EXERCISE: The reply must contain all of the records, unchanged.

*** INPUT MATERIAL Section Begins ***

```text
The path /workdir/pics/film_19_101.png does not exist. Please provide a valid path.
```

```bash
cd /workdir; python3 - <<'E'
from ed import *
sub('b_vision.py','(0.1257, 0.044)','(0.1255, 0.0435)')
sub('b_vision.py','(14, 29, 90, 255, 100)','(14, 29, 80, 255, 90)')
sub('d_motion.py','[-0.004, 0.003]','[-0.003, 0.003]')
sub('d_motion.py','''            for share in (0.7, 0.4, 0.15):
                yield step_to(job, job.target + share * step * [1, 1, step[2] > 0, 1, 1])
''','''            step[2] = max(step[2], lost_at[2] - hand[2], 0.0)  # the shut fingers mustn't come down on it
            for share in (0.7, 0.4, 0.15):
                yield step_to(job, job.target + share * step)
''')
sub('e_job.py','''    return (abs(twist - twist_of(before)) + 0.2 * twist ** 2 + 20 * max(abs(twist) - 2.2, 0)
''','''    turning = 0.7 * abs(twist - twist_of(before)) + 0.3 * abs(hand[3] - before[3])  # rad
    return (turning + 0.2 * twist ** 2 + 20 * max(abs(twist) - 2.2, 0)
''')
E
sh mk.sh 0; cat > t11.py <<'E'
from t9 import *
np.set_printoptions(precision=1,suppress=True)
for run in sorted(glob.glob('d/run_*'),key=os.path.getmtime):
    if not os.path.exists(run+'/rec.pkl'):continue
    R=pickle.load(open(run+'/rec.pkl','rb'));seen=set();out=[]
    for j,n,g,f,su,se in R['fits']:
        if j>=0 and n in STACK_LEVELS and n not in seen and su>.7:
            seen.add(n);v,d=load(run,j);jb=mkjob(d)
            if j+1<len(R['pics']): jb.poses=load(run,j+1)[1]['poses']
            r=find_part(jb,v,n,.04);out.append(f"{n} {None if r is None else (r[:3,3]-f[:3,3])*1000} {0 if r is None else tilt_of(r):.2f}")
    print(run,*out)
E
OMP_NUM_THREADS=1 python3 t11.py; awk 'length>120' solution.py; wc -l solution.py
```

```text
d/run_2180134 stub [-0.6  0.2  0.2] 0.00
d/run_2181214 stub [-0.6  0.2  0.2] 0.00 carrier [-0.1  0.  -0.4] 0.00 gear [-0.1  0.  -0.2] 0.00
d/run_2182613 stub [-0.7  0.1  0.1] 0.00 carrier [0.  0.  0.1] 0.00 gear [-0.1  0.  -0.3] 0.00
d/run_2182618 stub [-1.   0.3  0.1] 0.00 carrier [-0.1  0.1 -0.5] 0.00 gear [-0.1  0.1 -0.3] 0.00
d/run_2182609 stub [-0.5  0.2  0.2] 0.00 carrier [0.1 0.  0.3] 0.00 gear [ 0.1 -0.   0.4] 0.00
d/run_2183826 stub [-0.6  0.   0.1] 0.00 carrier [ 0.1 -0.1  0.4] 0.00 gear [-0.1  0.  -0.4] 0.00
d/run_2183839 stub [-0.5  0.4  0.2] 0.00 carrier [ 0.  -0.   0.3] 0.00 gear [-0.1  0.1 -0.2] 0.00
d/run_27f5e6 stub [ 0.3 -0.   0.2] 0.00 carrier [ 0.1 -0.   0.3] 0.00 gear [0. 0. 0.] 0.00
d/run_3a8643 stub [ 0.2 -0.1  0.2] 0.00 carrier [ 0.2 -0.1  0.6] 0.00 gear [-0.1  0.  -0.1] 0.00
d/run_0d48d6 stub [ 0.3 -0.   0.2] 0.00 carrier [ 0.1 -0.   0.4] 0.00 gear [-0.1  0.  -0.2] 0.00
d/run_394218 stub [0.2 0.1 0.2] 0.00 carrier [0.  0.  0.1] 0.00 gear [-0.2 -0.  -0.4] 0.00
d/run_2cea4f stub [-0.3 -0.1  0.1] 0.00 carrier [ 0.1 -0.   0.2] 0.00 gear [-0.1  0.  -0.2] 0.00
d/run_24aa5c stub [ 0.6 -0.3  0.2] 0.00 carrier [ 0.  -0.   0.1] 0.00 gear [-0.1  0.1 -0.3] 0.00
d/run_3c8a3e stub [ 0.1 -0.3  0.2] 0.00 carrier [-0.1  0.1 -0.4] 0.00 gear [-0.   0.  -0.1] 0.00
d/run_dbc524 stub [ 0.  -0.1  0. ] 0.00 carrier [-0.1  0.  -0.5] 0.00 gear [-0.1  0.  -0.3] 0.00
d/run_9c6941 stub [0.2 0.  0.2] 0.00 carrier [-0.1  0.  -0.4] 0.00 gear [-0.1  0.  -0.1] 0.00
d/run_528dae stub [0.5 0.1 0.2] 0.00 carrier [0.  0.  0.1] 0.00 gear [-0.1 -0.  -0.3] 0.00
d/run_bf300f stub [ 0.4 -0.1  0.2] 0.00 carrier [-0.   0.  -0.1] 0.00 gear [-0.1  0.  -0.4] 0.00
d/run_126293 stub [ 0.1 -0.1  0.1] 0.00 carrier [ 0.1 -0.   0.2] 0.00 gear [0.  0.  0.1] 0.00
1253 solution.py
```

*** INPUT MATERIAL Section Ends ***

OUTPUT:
```text
The path /workdir/pics/film_19_101.png does not exist. Please provide a valid path.
```

```bash
cd /workdir; python3 - <<'E'
from ed import *
sub('b_vision.py','(0.1257, 0.044)','(0.1255, 0.0435)')
sub('b_vision.py','(14, 29, 90, 255, 100)','(14, 29, 80, 255, 90)')
sub('d_motion.py','[-0.004, 0.003]','[-0.003, 0.003]')
sub('d_motion.py','''            for share in (0.7, 0.4, 0.15):
                yield step_to(job, job.target + share * step * [1, 1, step[2] > 0, 1, 1])
''','''            step[2] = max(step[2], lost_at[2] - hand[2], 0.0)  # the shut fingers mustn't come down on it
            for share in (0.7, 0.4, 0.15):
                yield step_to(job, job.target + share * step)
''')
sub('e_job.py','''    return (abs(twist - twist_of(before)) + 0.2 * twist ** 2 + 20 * max(abs(twist) - 2.2, 0)
''','''    turning = 0.7 * abs(twist - twist_of(before)) + 0.3 * abs(hand[3] - before[3])  # rad
    return (turning + 0.2 * twist ** 2 + 20 * max(abs(twist) - 2.2, 0)
''')
E
sh mk.sh 0; cat > t11.py <<'E'
from t9 import *
np.set_printoptions(precision=1,suppress=True)
for run in sorted(glob.glob('d/run_*'),key=os.path.getmtime):
    if not os.path.exists(run+'/rec.pkl'):continue
    R=pickle.load(open(run+'/rec.pkl','rb'));seen=set();out=[]
    for j,n,g,f,su,se in R['fits']:
        if j>=0 and n in STACK_LEVELS and n not in seen and su>.7:
            seen.add(n);v,d=load(run,j);jb=mkjob(d)
            if j+1<len(R['pics']): jb.poses=load(run,j+1)[1]['poses']
            r=find_part(jb,v,n,.04);out.append(f"{n} {None if r is None else (r[:3,3]-f[:3,3])*1000} {0 if r is None else tilt_of(r):.2f}")
    print(run,*out)
E
OMP_NUM_THREADS=1 python3 t11.py; awk 'length>120' solution.py; wc -l solution.py
```

```text
d/run_2180134 stub [-0.6  0.2  0.2] 0.00
d/run_2181214 stub [-0.6  0.2  0.2] 0.00 carrier [-0.1  0.  -0.4] 0.00 gear [-0.1  0.  -0.2] 0.00
d/run_2182613 stub [-0.7  0.1  0.1] 0.00 carrier [0.  0.  0.1] 0.00 gear [-0.1  0.  -0.3] 0.00
d/run_2182618 stub [-1.   0.3  0.1] 0.00 carrier [-0.1  0.1 -0.5] 0.00 gear [-0.1  0.1 -0.3] 0.00
d/run_2182609 stub [-0.5  0.2  0.2] 0.00 carrier [0.1 0.  0.3] 0.00 gear [ 0.1 -0.   0.4] 0.00
d/run_2183826 stub [-0.6  0.   0.1] 0.00 carrier [ 0.1 -0.1  0.4] 0.00 gear [-0.1  0.  -0.4] 0.00
d/run_2183839 stub [-0.5  0.4  0.2] 0.00 carrier [ 0.  -0.   0.3] 0.00 gear [-0.1  0.1 -0.2] 0.00
d/run_27f5e6 stub [ 0.3 -0.   0.2] 0.00 carrier [ 0.1 -0.   0.3] 0.00 gear [0. 0. 0.] 0.00
d/run_3a8643 stub [ 0.2 -0.1  0.2] 0.00 carrier [ 0.2 -0.1  0.6] 0.00 gear [-0.1  0.  -0.1] 0.00
d/run_0d48d6 stub [ 0.3 -0.   0.2] 0.00 carrier [ 0.1 -0.   0.4] 0.00 gear [-0.1  0.  -0.2] 0.00
d/run_394218 stub [0.2 0.1 0.2] 0.00 carrier [0.  0.  0.1] 0.00 gear [-0.2 -0.  -0.4] 0.00
d/run_2cea4f stub [-0.3 -0.1  0.1] 0.00 carrier [ 0.1 -0.   0.2] 0.00 gear [-0.1  0.  -0.2] 0.00
d/run_24aa5c stub [ 0.6 -0.3  0.2] 0.00 carrier [ 0.  -0.   0.1] 0.00 gear [-0.1  0.1 -0.3] 0.00
d/run_3c8a3e stub [ 0.1 -0.3  0.2] 0.00 carrier [-0.1  0.1 -0.4] 0.00 gear [-0.   0.  -0.1] 0.00
d/run_dbc524 stub [ 0.  -0.1  0. ] 0.00 carrier [-0.1  0.  -0.5] 0.00 gear [-0.1  0.  -0.3] 0.00
d/run_9c6941 stub [0.2 0.  0.2] 0.00 carrier [-0.1  0.  -0.4] 0.00 gear [-0.1  0.  -0.1] 0.00
d/run_528dae stub [0.5 0.1 0.2] 0.00 carrier [0.  0.  0.1] 0.00 gear [-0.1 -0.  -0.3] 0.00
d/run_bf300f stub [ 0.4 -0.1  0.2] 0.00 carrier [-0.   0.  -0.1] 0.00 gear [-0.1  0.  -0.4] 0.00
d/run_126293 stub [ 0.1 -0.1  0.1] 0.00 carrier [ 0.1 -0.   0.2] 0.00 gear [0.  0.  0.1] 0.00
1253 solution.py
```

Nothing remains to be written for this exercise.